城壁には5つの塔が立っている。北から時計周りに、大空の塔、太陽の塔、森の塔、泉の塔、月の塔がある。それぞれのエリアには特色があった。天文学や天気の研究所や大学のあるエリア、金属の扱いに優れたエリア、木材や農耕に優れたエリア、水力や浄水などに優れたエリア、政治や情報に優れたエリアだ。

この大きな町は、年に6回もお祭りがある。

6月17日の『カステッロ・オレオの生誕祭』、8月17日の『太陽の生誕祭』、10月17日の『大空の生誕祭』、12月17日の『月の生誕祭』、2月17日の『泉の生誕祭』、4月17日の『森の生誕祭』だ。

お祭り当日の一週間も前から、お祭りは始まる。

そして今日は6月10日だ。カステッロ・オレオの周りにお祭りの屋台が立ち始めた。そして、初代国王シュガーハイ・オレオの石像の前には大きなかがり火がたかれ、お祭りの間はずっと燃えている。
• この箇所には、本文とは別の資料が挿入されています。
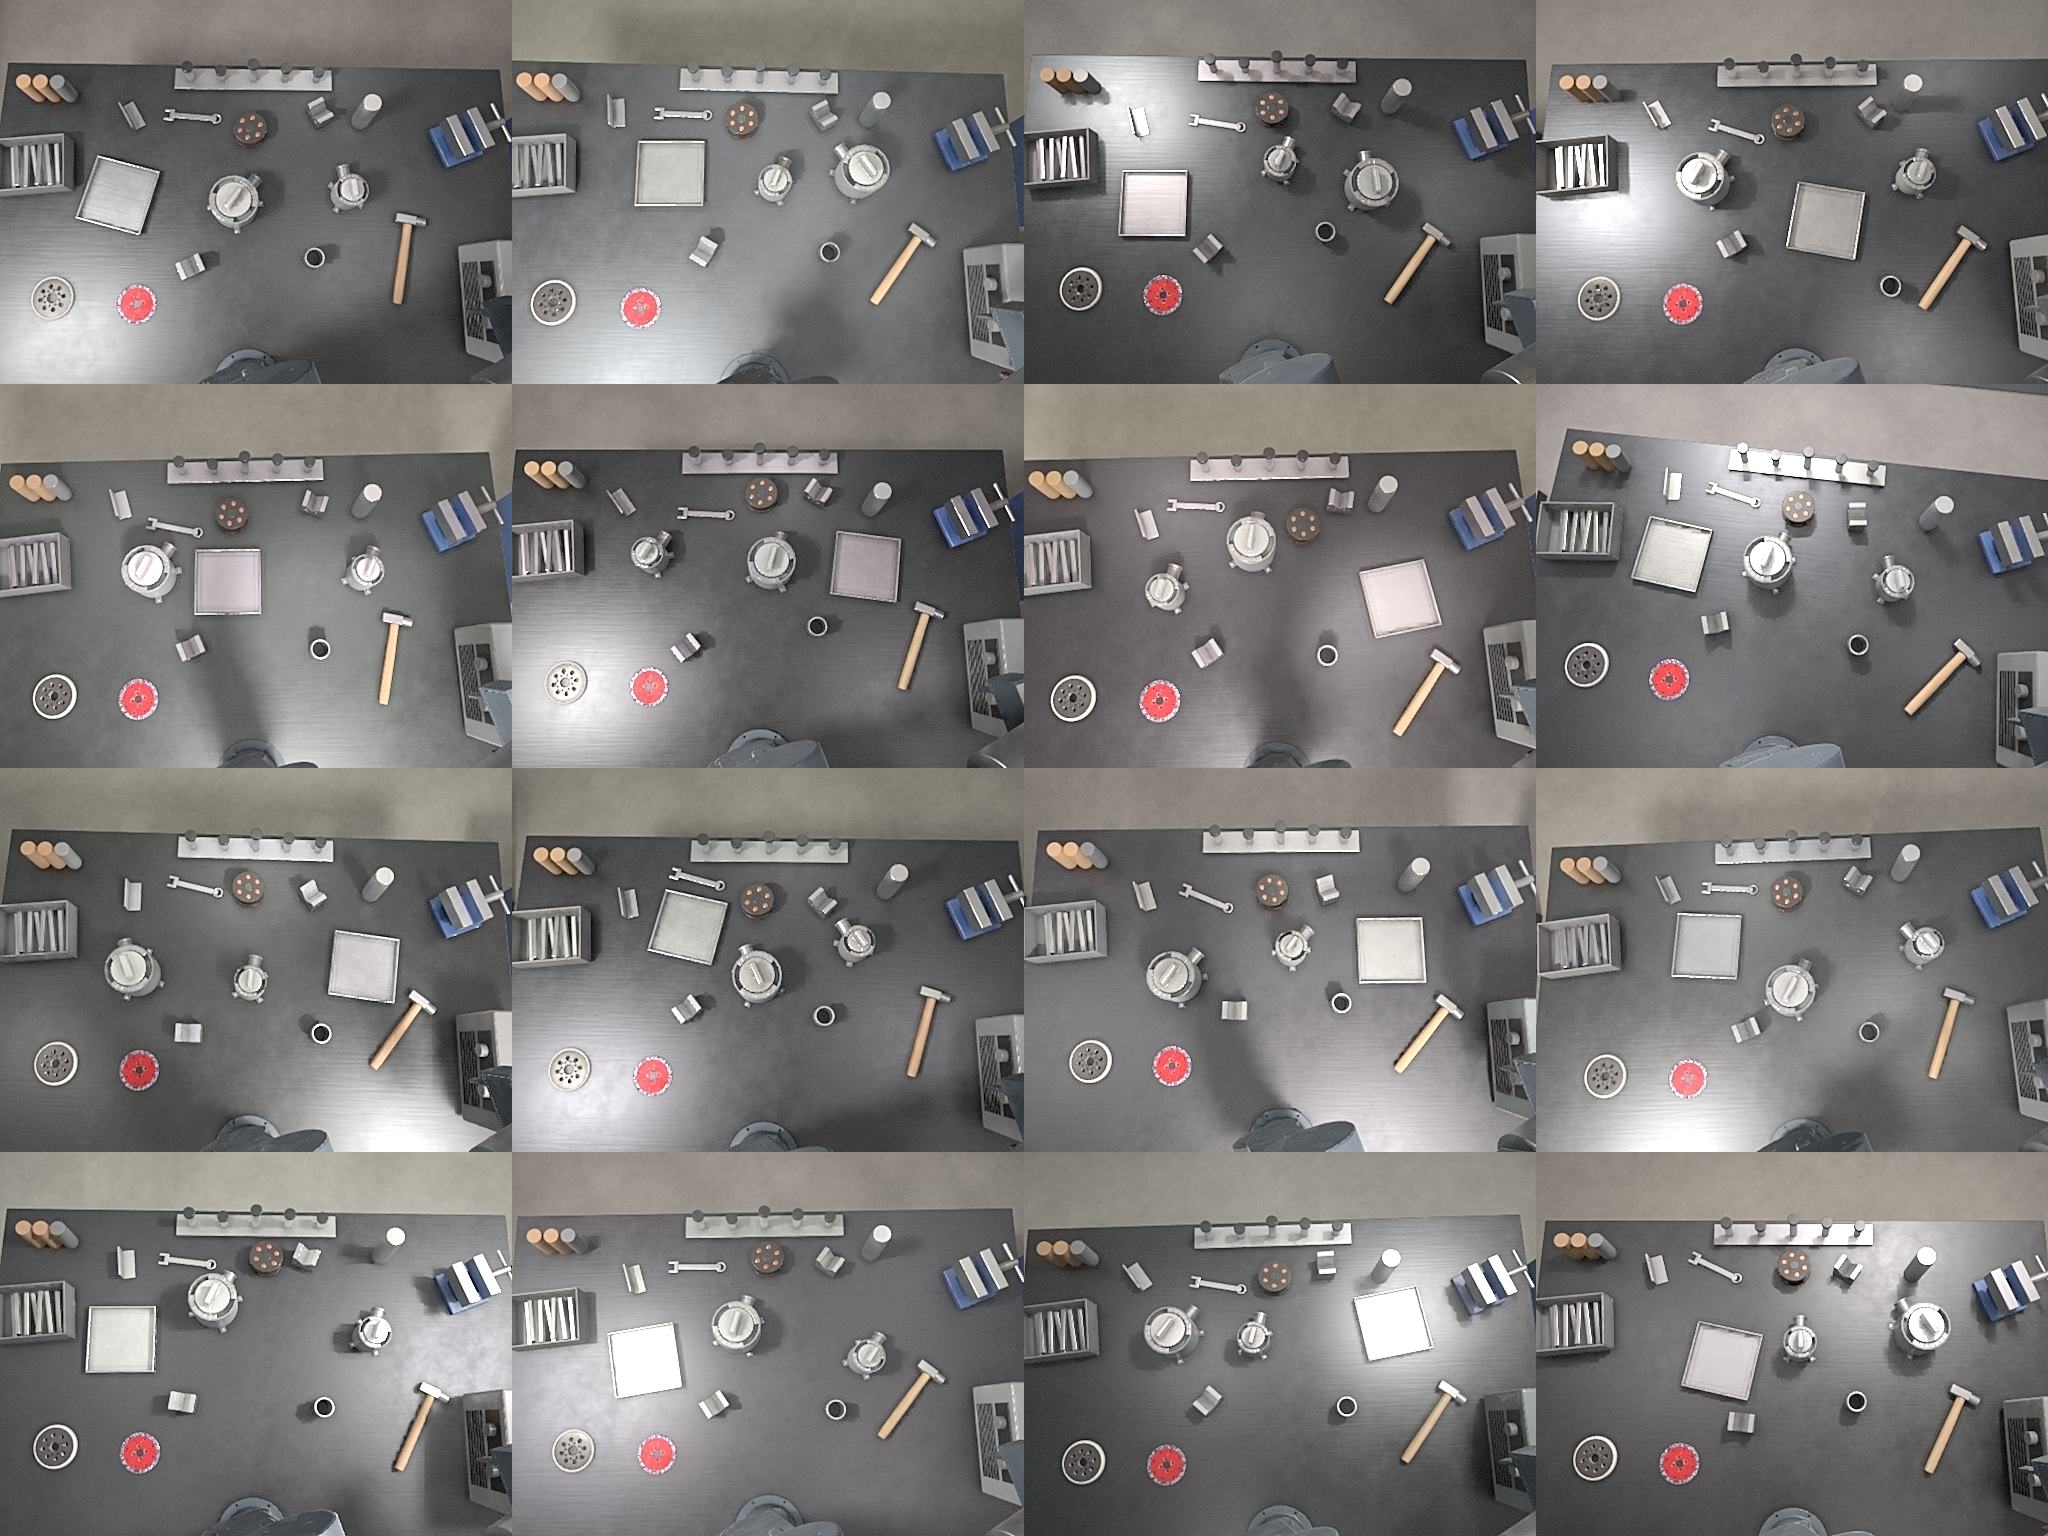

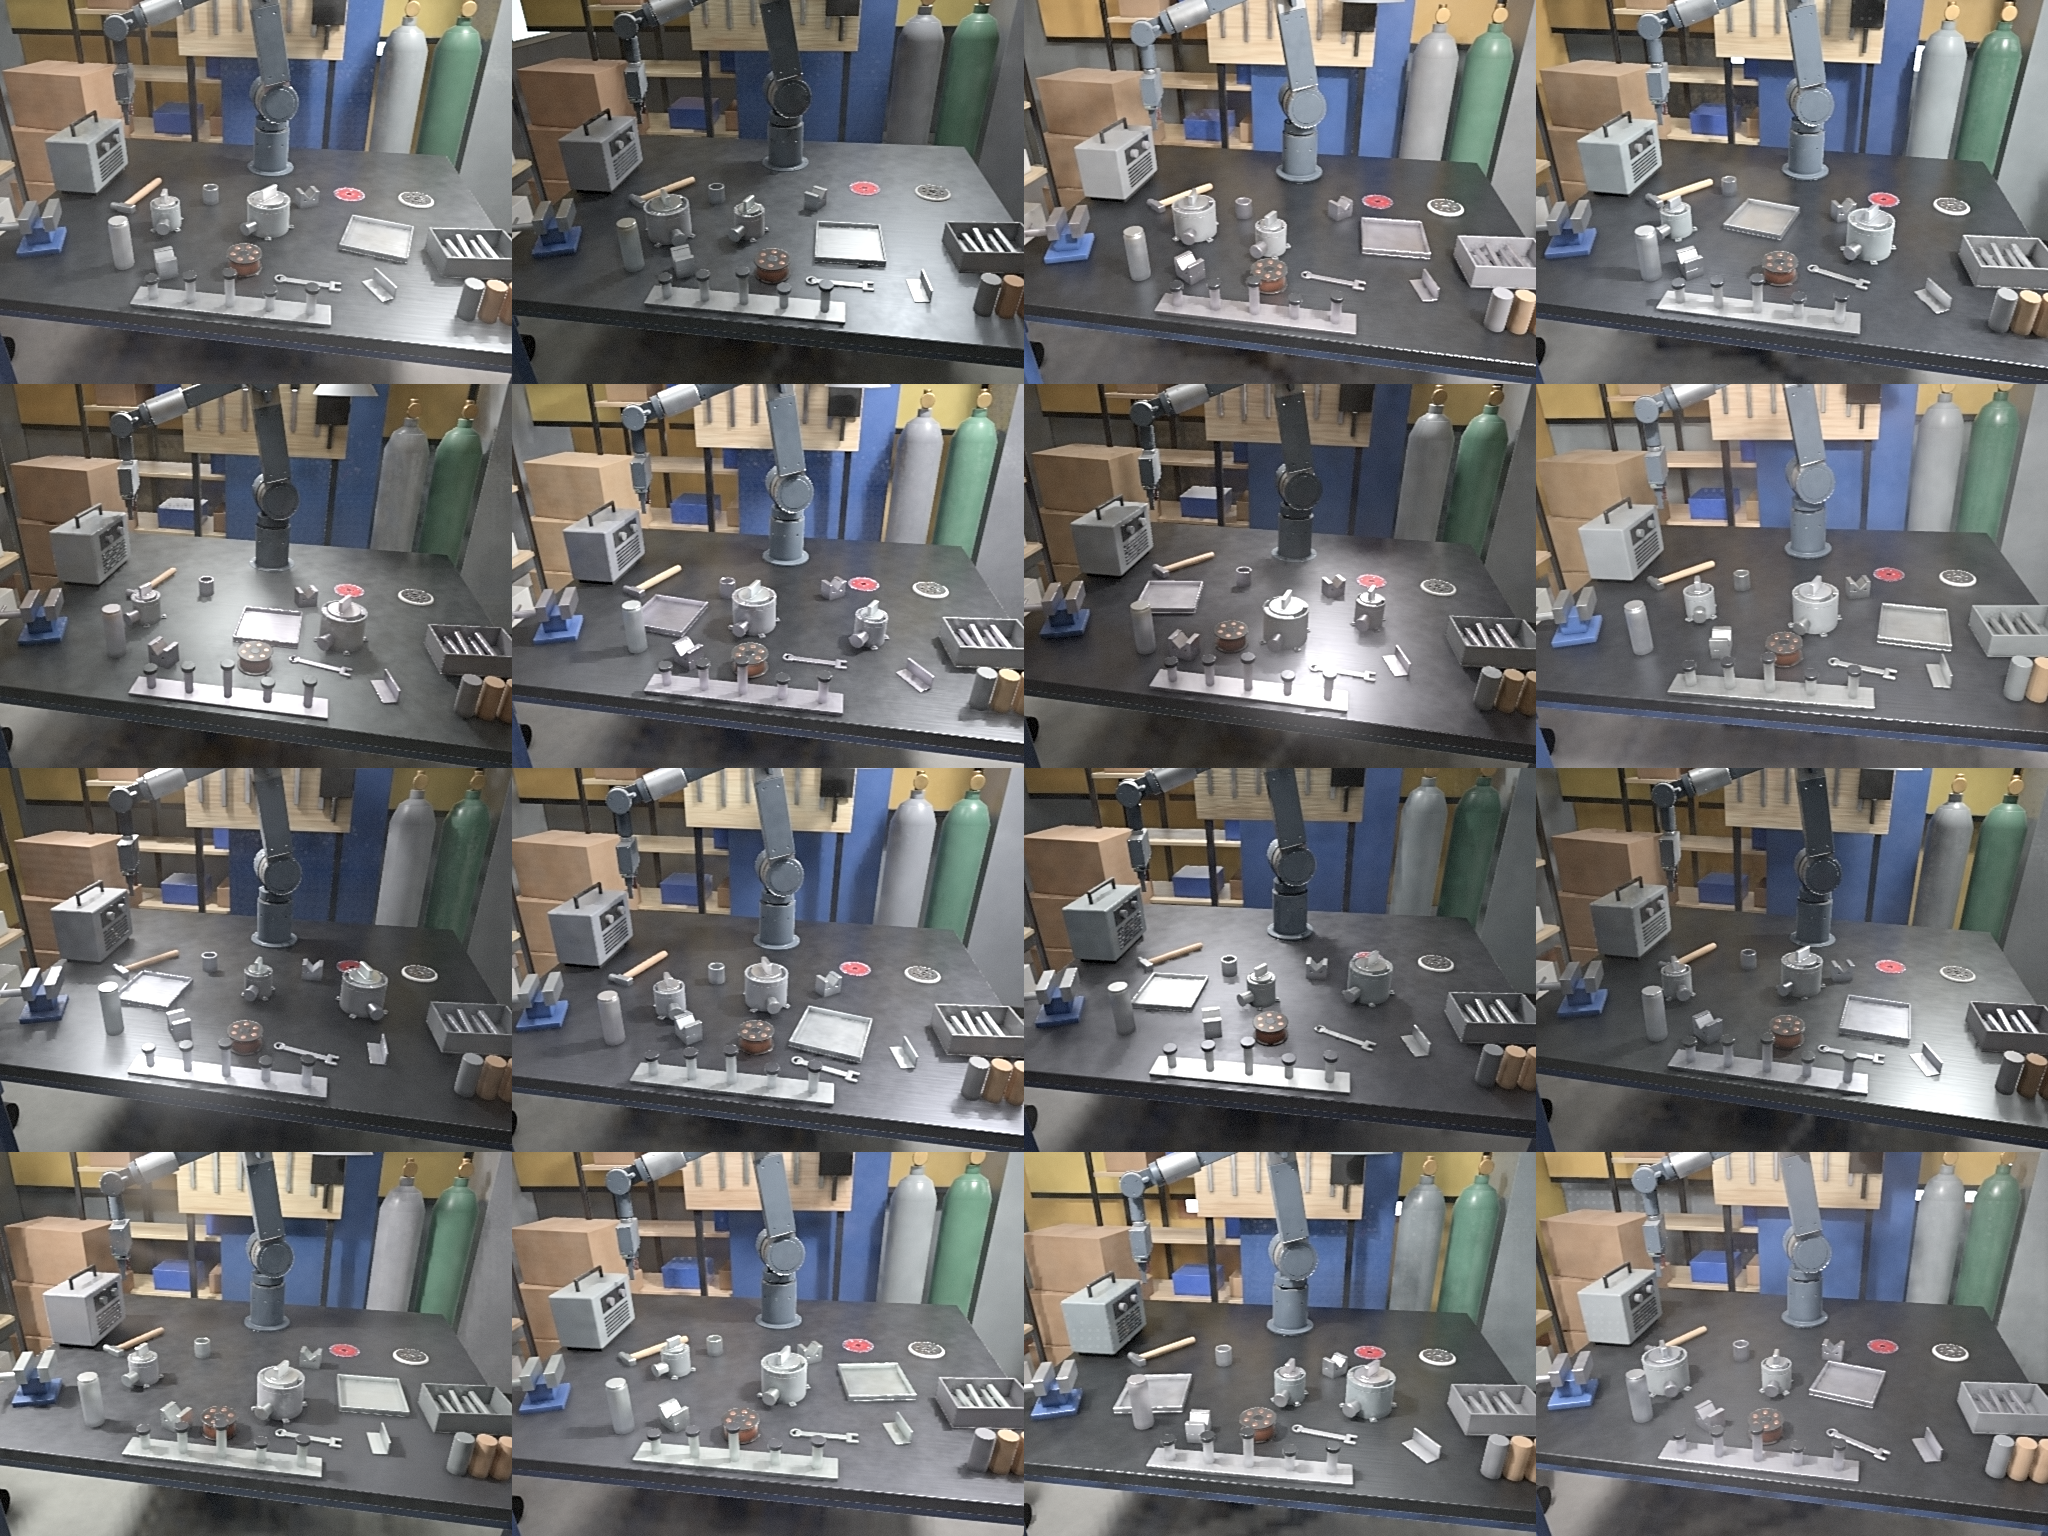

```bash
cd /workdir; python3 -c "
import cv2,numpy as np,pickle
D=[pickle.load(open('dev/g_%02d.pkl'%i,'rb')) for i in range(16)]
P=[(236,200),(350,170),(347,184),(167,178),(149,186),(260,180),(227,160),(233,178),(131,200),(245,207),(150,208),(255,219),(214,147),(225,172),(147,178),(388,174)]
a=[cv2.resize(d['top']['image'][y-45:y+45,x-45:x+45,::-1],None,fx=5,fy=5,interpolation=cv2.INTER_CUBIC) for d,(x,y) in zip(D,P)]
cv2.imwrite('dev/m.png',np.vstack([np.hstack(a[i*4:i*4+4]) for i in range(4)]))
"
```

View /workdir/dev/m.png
このお祭りの日は、近隣の町からもたくさんの人が訪れる。みんなのお目当ては「カステッロ・オレオ」だ。そう、お城の名前と同じお菓子だ。

ココアを混ぜて焼かれた丸くて薄いクッキーの間にカスタードクリームとミルククリームが挟まったお菓子だ。カスタードのオレオなのだが、初代国王が大好きだったのと、お城の名前にも似ているので、カスタード・オレオならぬ「カステッロ・オレオ」とみんなは呼んでいる。

「フォレスト・ホワイトローズミルク」という名前の森の塔ブランドのミルクをよく冷やして一緒に飲むと凄くおいしい。濃すぎないその牛乳はのど越しと口当たりががよく、最後に白いバラのような香りが残る。そこにカステッロ・オレオのカスタードの甘い味が見事に調和するのだ。

「美味しいお菓子をみんなで楽しみながら味わえるような、そんな世の中にしたい。争うことがないよう、よく学び、違いを受け入れ、協力し合おう。そして、よく働き、みんなでこの世界を祝おう」

初代国王シュガーハイ・オレオは、このように言った。だから、この街にはお祭りが多い。